Letras Maquínicas
Jan. 2026
Música e ética
Por Alvaro Luiz.
Como você ouve música? A pergunta não é banal, pois nela se joga uma certa maneira de estar no mundo. Para muitos, ouvir música possui uma finalidade prática, funcional, utilitária: acabar com o silêncio incômodo, preencher o fundo sonoro de um churrasco, suportar o congestionamento do trânsito, atravessar uma longa viagem de ônibus ou tornar mais suportáveis as tarefas domésticas. Nessas situações, a música funciona como um anestésico , um amortecedor do real. Ela não amplia nossa potência de existir; ao contrário, serve para tornar o mundo tolerável; nos faz aceitar suas misérias.
Nesse caso, a música não nos conecta ao mundo, mas nos separa dele. Ela se transforma em um invólucro protetor, uma bolha que nos envolve por alguns minutos ou horas, criando uma distância segura em relação ao que nos cerca. Escutamos música para não ouvir a cidade, para não olhar a rua, para não ouvir o outro, para não ouvir a nós mesmos. É assim que aprendemos a tolerar o intolerável: em vez de um corpo a corpo com o real, nos blindamos contra ele.
Não seria mais interessante, porém, observar a cidade durante uma viagem de carro ou de ônibus e nos tornarmos "videntes", em vez de fazermos da música um devir-cego? Quando o nosso espírito é continuamente petrificado pelos estímulos sensório-motores automáticos, nossa capacidade de ação diminui, pois diminui também nossa potência de existir. Os clichês físicos e psíquicos que flutuam por toda parte nos ensinam a suportar tudo, a aceitar tudo, a não reagir a nada. A indústria da música, nesse contexto, funciona como uma poderosa fábrica de clichês: ritmos, fórmulas, afetos prontos que mantêm o ouvinte em um estado de reconhecimento e passividade.
Há, contudo, uma outra maneira de ouvir música. Se, para você, ouvir música não tem uma finalidade exterior, se o próprio ato de ouvir é a finalidade em si, então a música deixa de ser fundo sonoro e se torna experimentação. Quando ouvir música é uma experimentação, nada está dado de antemão. Não há um esquema automático a ser reproduzido, nem uma resposta previsível a ser esperada. A experimentação rompe o esquema sensório-motor habitual e nos coloca em contato direto com imagens sonoras puras e com as sensações que delas emergem.
Nesse caso, a mesma música nunca se repete. A cada escuta, ela produz uma experiência diferente, pois nós mesmos já não somos os mesmos. A música deixa de ser algo que usamos e passa a ser algo que nos transforma. Ela nos ensina a ver e a ouvir o mundo novamente, porque, ao aprender a ouvir música, reaprendemos a ouvir o mundo. Ouvir o outro, ouvir a cidade, ouvir a natureza, ouvir o universo. A escuta se torna uma prática ética e sensível.
Existe, portanto, uma maneira de ouvir música que rebaixa, pois nos protege do mundo e nos afasta da vida, e uma maneira de ouvir música que eleva, porque nos reconecta ao real e intensifica a existência. Nesta segunda via, a música não anestesia, mas desperta.
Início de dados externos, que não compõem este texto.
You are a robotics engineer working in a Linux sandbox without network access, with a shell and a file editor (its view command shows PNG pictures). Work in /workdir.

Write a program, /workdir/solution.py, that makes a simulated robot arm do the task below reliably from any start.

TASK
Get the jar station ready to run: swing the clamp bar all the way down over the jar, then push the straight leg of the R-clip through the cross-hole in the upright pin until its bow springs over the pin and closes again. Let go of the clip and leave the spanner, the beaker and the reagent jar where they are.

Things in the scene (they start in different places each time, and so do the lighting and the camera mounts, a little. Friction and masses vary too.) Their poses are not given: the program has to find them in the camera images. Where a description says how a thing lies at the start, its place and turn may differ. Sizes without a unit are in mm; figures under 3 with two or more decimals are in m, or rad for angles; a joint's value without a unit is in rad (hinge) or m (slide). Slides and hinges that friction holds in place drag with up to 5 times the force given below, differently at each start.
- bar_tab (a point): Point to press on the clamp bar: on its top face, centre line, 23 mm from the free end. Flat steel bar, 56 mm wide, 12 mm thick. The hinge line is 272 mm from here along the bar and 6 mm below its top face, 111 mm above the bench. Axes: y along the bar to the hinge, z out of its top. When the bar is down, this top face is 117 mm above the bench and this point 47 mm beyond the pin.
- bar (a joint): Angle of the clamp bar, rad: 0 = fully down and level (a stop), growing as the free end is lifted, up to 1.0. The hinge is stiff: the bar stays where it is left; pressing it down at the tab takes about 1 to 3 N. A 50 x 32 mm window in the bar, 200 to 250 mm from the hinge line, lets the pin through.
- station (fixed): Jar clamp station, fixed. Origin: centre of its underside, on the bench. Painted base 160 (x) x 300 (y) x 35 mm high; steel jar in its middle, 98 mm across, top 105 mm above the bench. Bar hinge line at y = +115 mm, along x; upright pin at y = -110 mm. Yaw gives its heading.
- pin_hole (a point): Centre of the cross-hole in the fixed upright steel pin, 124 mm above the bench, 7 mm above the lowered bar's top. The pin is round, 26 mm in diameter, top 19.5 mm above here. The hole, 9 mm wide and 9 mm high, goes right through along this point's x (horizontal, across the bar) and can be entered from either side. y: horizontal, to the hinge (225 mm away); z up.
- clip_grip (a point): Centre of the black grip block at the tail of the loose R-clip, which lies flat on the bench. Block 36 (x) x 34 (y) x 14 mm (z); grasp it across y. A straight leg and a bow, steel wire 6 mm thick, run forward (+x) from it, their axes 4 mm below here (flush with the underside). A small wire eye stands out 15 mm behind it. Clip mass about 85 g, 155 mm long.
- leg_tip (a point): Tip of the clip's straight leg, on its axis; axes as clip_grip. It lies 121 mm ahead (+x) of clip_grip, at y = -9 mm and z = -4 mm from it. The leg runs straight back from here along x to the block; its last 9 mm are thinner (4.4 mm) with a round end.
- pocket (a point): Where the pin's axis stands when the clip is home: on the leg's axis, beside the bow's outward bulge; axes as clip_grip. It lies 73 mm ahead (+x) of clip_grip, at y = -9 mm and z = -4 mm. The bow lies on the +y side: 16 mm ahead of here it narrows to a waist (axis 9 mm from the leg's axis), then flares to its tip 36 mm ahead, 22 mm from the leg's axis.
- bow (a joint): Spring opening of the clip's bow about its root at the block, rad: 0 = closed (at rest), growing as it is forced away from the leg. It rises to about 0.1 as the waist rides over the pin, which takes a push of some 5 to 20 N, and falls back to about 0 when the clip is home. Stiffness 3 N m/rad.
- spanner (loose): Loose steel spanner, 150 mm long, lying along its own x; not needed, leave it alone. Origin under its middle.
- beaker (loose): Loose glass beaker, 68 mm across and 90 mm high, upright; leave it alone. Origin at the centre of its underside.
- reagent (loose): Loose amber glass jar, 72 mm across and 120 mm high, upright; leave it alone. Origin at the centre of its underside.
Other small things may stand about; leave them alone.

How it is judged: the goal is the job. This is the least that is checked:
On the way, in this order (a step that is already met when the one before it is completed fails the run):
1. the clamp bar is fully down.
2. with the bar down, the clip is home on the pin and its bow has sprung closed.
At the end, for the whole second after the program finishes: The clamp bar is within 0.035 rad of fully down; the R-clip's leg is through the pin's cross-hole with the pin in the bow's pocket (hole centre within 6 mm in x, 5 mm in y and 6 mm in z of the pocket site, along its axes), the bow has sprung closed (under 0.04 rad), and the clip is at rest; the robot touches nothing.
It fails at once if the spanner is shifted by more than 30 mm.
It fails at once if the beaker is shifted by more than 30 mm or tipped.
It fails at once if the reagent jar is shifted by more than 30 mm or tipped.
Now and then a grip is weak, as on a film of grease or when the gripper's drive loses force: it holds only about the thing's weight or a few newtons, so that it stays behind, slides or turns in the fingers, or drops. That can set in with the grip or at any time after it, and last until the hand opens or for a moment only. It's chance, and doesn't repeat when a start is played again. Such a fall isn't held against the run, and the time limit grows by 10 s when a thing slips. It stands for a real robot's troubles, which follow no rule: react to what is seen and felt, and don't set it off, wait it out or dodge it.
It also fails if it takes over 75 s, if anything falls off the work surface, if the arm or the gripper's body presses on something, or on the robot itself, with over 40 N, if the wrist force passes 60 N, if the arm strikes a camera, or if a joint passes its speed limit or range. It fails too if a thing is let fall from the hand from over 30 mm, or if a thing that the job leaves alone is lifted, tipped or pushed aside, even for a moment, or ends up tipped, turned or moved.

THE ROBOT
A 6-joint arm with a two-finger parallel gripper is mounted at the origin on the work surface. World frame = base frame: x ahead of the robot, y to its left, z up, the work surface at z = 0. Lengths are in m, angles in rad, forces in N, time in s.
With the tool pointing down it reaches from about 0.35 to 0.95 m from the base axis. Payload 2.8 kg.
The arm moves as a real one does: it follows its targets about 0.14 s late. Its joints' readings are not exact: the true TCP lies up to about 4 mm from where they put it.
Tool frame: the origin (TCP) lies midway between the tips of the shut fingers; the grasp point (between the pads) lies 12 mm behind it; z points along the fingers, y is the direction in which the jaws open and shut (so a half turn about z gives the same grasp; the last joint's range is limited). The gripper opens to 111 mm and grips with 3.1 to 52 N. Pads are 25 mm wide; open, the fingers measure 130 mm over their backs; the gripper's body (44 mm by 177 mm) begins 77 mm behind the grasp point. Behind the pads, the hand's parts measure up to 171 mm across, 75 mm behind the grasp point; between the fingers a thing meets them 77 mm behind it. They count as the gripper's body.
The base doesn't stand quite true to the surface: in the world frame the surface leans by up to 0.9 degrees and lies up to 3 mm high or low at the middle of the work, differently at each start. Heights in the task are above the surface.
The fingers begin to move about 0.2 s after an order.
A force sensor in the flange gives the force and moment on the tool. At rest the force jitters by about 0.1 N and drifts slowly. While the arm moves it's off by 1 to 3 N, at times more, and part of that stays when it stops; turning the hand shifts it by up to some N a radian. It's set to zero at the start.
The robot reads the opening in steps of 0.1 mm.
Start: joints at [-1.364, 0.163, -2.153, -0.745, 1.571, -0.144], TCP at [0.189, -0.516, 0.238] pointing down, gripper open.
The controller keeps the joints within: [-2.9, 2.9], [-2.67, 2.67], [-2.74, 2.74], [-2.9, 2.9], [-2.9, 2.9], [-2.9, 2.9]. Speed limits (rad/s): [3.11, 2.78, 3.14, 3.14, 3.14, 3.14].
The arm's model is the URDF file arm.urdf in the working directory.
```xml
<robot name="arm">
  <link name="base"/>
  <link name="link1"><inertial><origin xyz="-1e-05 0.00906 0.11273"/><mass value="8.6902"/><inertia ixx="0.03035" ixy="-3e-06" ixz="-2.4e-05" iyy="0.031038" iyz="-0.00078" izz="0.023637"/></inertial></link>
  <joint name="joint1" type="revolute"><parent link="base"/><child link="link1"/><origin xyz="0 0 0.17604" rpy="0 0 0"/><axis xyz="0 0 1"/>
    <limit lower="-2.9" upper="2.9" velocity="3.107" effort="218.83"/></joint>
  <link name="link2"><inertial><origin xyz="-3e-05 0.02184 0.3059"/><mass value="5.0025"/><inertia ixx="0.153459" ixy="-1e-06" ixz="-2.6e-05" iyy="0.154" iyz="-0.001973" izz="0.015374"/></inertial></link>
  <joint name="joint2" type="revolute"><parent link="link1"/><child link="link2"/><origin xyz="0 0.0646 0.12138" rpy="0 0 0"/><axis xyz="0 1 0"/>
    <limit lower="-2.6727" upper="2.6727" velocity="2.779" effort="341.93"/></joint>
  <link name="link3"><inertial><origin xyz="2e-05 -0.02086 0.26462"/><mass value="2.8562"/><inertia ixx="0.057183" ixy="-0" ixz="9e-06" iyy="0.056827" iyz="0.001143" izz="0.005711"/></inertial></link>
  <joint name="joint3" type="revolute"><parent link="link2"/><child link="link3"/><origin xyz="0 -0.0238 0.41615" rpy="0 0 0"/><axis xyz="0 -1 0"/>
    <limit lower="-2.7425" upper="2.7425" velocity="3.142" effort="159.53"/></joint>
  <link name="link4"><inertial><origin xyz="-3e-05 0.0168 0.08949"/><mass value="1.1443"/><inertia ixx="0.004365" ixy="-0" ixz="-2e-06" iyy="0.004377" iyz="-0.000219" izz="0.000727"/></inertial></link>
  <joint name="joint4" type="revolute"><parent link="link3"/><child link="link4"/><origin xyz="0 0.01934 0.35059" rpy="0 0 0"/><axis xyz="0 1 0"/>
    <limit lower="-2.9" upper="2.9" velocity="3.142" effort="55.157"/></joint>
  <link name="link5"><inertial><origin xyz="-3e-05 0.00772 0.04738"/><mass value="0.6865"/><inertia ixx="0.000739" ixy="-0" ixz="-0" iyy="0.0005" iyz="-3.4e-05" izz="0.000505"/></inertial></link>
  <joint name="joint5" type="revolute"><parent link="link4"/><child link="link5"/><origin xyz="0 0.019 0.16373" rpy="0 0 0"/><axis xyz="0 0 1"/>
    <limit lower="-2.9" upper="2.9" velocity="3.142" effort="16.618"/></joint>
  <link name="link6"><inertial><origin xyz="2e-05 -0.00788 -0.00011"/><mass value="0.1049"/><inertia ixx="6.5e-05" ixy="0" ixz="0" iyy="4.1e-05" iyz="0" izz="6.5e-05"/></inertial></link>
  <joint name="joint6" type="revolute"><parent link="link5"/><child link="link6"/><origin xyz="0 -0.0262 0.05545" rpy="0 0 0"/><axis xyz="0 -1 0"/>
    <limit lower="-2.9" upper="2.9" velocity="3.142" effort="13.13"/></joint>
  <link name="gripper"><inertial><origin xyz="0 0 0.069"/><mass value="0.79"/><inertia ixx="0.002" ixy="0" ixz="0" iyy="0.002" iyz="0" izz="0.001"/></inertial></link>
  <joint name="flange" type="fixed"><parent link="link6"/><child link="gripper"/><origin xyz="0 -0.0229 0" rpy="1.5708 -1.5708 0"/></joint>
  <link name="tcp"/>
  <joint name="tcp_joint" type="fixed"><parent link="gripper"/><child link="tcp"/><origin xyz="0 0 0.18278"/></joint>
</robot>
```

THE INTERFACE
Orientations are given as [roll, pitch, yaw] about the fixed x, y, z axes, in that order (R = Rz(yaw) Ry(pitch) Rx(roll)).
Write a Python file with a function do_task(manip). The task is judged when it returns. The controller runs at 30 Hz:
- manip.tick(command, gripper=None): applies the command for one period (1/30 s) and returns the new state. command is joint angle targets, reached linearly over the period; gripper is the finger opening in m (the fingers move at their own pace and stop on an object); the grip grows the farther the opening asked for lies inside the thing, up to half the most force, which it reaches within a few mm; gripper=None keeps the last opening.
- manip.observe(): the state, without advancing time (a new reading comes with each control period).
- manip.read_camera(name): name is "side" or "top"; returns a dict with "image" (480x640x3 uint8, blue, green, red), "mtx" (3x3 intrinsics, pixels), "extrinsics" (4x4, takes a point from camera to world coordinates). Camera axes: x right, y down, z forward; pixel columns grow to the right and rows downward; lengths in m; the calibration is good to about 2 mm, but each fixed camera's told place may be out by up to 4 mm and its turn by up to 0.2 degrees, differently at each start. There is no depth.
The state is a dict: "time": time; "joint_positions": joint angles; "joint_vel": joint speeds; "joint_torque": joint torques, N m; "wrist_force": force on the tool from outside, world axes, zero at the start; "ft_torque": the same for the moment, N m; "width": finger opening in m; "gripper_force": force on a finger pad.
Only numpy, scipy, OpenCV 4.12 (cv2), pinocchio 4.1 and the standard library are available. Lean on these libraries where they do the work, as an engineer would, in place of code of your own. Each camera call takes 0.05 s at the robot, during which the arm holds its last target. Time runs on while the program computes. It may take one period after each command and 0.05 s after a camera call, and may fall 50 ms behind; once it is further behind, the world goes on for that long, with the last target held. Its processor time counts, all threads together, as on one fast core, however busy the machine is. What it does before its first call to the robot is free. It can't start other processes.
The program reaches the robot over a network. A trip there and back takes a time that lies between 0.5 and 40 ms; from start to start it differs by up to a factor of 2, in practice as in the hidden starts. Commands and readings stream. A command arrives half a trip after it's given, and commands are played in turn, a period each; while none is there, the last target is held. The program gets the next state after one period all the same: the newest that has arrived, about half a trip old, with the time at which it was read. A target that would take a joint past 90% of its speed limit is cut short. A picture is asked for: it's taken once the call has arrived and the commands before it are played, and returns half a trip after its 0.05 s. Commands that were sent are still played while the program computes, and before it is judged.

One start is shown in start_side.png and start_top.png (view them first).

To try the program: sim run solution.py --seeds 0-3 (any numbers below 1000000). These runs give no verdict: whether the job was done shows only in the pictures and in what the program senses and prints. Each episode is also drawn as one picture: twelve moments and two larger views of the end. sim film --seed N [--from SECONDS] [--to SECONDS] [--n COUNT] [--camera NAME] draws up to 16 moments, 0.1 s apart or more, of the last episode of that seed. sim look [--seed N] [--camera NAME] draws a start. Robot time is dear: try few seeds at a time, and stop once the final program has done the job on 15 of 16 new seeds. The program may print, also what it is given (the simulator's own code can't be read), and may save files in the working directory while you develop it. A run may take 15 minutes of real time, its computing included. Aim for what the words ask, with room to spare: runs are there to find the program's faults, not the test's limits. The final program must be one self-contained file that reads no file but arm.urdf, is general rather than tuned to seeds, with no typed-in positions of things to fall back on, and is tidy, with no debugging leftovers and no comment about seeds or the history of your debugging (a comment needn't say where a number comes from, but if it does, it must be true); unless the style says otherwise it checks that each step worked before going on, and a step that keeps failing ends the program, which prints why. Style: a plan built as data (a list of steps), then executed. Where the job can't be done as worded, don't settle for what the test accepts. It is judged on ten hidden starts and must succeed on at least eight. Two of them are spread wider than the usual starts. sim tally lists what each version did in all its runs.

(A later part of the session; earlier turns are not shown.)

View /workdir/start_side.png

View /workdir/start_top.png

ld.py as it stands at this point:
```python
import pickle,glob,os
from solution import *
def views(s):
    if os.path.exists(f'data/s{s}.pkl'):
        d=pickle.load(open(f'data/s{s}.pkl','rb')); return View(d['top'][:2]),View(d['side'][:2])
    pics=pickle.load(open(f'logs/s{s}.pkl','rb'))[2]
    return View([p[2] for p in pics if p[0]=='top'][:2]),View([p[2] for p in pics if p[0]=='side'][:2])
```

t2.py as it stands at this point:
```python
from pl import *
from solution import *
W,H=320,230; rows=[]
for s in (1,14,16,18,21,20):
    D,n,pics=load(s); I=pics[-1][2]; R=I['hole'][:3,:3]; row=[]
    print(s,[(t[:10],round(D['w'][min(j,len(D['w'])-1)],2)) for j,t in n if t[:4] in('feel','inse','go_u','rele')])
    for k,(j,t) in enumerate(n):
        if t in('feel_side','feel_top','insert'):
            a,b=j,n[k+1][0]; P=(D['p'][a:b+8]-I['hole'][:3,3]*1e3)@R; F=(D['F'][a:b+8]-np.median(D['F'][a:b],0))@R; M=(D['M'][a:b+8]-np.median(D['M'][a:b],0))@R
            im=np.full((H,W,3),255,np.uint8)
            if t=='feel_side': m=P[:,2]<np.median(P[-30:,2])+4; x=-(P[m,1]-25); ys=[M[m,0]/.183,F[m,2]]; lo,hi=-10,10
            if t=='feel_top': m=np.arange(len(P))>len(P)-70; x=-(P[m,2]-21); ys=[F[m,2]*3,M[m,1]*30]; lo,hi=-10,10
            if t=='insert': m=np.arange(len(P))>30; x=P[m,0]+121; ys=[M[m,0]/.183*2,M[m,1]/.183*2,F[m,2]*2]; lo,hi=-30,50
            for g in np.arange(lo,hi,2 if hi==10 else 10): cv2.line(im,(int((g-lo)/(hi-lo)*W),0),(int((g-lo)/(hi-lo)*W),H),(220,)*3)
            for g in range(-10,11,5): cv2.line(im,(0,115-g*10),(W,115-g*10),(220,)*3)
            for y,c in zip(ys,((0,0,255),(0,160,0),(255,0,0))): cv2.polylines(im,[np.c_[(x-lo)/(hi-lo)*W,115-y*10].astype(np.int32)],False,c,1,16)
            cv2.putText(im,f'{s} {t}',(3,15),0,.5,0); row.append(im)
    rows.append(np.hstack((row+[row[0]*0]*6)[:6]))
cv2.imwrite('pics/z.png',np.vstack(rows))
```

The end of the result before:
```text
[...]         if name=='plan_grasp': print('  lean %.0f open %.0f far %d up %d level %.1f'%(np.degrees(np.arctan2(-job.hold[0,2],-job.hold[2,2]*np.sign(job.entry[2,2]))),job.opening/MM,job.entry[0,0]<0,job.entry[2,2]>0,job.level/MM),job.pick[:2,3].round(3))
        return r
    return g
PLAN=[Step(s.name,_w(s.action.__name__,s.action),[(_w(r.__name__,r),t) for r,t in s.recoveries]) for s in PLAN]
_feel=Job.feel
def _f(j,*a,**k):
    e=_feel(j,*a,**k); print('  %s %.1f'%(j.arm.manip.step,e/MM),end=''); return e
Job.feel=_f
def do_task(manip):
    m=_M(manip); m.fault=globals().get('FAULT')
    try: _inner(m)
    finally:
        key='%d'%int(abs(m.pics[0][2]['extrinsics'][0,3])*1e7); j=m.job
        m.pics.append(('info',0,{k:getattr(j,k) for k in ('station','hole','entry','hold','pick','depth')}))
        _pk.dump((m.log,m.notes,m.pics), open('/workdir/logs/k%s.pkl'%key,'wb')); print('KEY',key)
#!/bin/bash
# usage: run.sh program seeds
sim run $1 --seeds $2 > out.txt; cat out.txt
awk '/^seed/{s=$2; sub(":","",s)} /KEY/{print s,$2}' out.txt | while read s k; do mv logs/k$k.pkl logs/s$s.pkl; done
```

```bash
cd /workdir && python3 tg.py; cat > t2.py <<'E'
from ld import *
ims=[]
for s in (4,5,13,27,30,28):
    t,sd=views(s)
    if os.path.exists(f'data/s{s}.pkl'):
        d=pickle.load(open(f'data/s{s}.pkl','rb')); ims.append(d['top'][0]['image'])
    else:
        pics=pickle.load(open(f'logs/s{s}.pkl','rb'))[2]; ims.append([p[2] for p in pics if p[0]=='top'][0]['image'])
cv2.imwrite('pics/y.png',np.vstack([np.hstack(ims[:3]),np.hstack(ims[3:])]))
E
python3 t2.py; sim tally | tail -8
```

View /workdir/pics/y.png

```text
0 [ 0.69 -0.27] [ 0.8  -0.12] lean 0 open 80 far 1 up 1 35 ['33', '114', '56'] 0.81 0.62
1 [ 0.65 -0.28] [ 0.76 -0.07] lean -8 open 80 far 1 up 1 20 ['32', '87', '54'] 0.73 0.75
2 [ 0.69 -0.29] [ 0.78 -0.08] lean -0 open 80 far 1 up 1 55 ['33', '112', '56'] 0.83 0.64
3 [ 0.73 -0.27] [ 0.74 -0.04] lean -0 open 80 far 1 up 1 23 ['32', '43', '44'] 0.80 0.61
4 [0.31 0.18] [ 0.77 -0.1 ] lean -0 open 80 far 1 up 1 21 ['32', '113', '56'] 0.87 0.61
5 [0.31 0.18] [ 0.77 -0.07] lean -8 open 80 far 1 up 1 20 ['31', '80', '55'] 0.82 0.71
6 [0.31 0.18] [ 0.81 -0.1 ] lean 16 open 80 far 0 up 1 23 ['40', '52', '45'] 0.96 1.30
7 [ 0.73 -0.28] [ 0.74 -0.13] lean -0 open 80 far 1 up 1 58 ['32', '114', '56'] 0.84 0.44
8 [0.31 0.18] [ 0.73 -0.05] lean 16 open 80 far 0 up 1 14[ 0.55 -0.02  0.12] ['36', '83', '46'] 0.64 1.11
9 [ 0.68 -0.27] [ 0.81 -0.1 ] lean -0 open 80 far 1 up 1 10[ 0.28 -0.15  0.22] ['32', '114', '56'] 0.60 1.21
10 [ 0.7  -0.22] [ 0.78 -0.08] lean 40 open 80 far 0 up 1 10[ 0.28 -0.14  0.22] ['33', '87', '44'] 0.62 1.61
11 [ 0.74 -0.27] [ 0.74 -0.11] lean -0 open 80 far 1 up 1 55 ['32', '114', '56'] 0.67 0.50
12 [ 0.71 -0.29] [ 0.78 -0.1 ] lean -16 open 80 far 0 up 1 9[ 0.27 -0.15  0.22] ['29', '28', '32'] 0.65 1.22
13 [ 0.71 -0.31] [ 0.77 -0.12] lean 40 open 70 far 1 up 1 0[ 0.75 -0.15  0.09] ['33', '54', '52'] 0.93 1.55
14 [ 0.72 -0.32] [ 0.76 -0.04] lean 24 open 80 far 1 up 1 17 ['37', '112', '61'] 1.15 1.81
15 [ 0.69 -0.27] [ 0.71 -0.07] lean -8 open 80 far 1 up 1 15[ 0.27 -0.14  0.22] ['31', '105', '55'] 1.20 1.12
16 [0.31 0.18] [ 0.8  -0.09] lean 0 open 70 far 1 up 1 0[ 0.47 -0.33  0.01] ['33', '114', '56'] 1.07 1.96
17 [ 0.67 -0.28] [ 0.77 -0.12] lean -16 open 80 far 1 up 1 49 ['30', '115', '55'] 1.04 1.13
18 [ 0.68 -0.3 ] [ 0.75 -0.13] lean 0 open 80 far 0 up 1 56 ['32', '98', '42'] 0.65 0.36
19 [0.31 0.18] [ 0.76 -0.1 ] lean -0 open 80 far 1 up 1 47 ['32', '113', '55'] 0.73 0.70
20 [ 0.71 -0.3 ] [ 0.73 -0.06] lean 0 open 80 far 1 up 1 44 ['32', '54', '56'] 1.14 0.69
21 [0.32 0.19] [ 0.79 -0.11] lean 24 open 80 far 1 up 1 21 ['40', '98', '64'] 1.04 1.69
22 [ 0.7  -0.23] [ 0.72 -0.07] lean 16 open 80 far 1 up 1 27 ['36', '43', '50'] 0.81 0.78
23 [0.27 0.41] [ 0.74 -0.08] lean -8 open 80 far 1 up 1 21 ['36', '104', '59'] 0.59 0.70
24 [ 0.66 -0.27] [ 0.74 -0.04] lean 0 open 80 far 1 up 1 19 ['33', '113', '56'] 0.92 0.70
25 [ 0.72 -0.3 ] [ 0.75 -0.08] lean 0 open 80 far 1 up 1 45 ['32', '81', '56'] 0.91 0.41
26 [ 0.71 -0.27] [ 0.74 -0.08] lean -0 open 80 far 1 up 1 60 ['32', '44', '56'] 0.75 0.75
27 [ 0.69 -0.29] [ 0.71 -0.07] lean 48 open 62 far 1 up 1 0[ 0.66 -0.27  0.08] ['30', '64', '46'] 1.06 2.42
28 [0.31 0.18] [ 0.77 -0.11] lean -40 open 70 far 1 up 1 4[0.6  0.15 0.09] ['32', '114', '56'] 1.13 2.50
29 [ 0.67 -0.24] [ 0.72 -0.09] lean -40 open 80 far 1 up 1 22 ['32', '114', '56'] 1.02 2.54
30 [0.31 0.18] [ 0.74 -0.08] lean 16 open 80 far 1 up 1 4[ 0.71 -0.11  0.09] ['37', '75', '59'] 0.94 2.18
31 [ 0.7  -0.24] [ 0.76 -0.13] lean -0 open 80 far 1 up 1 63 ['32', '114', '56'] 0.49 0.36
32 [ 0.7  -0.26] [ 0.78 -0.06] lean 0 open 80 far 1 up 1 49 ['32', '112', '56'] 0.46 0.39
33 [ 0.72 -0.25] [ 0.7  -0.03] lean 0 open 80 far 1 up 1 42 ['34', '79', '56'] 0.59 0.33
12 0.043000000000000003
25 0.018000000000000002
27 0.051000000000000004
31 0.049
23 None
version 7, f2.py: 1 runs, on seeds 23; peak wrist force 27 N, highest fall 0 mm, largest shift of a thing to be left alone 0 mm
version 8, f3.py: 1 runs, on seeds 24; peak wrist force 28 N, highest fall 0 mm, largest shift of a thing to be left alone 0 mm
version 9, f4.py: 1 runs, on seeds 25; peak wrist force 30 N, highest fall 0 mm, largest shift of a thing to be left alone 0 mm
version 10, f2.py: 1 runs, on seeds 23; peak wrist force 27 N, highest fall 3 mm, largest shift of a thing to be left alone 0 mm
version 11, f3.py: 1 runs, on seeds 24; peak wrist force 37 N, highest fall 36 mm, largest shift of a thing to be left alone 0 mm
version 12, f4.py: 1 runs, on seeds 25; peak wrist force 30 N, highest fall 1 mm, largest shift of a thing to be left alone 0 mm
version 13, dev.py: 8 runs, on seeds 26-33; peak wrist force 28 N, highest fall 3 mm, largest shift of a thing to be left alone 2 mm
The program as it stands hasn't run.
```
Ela afina nossa percepção, amplia nossa sensibilidade e nos devolve ao mundo com mais atenção e mais rigor.
Quando a música nos ensina a ver e a ouvir melhor, a injustiça deixa de ser tolerável. O que antes era suportado como normal passa a aparecer como insuportável. Tornamo-nos videntes: passamos a ver o mundo como ele é, sem os clichês que o tornam aceitável. E quando já não toleramos o intolerável, abre-se no horizonte um novo campo de possibilidades — a possibilidade de inventar novos modos de vida, novos gestos, novos mundos.
Só para quem a vida é um fardo a música é escutada sem experimentação. Para quem ainda aposta na potência da vida, ouvir música é sempre uma linha de fuga, um encontro e uma abertura.